Mr. Mowen let Sally push the floor button in the elevator so no more warning lights would flash on. He also let her open the door of the apartment building. On the way out to the car, he stepped in some gum.
“Sixty. If I didn’t know better, I’d say your mother was behind this,” Mr. Mowen said. “She’s coming up here this afternoon. To see if I’m minimizing your self-realization potential with my chauvinistic role expectations. That should count for a dozen bad coincidences all by itself.” He got in the car, hunching far back in the seat so he wouldn’t crack his head on the sun visor.

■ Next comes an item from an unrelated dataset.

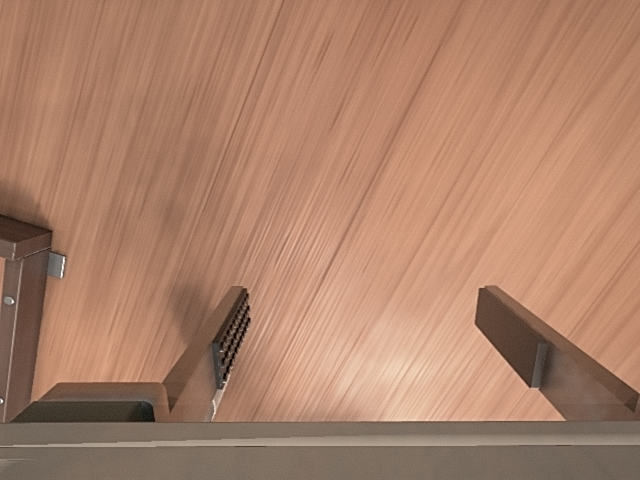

He peered out the window at the gray sky. “Maybe there’ll be a blizzard and she won’t be able to get up from Cheyenne.”
Sally reached for something under the driver’s seat. “Here’s your other glove,” she said, handed it over to him, and started the car. “That note was torn in half. Why didn’t I think about the words that were missing instead of deciding the message was all there? He probably wanted somebody who could generate electricity and speak a foreign language. Just because I liked his picture and I thought he might speak English I had to go and make a complete fool out of myself.”
It started to snow halfway to the office. Sally turned on the windshield wipers. “With my luck,” Mr. Mowen said, “there’ll be a blizzard, and I’ll be snowed in with Charlotte.” He looked out the side window at the smokestacks. They were shooting another wavery blue blast into the air. “It’s the waste emissions project. Somehow it’s causing all these damn coincidences.”
Sally said, “I look and look for someone who speaks decent English, and when I finally meet him, what do I say? You catched me with your face. And now he thinks somebody named Brad McAfee put me up to it to keep him from getting to a press conference, and he’ll never speak to me again. Stupid! How could I have been so stupid?”
“I never should have let them start the project without more testing,” Mr. Mowen said. “What if we’re putting too much ozone into the ozone layer? What if this bicarbonate of soda fallout is doing something to people’s digestion? No measurable side effects, they said. Well, how do you measure bad luck? By the fatality rates?”
Sally had pulled into a parking space directly in front of Mr. Mowen’s office. It was snowing hard now. Mr. Mowen pulled on the glove Sally had handed him. He fished in his pocket for the other one. “Sixty-one,” he said. “Sally will you go in with me? I’ll never get the elevator to work.”
Sally walked with him into the building. On the way up in the elevator, she said, “If you’re so convinced the waste emissions project is causing your bad luck, why don’t you tell Research to turn it off?”
“They’d never believe me. Whoever heard of coincidences as a side effect of trash?”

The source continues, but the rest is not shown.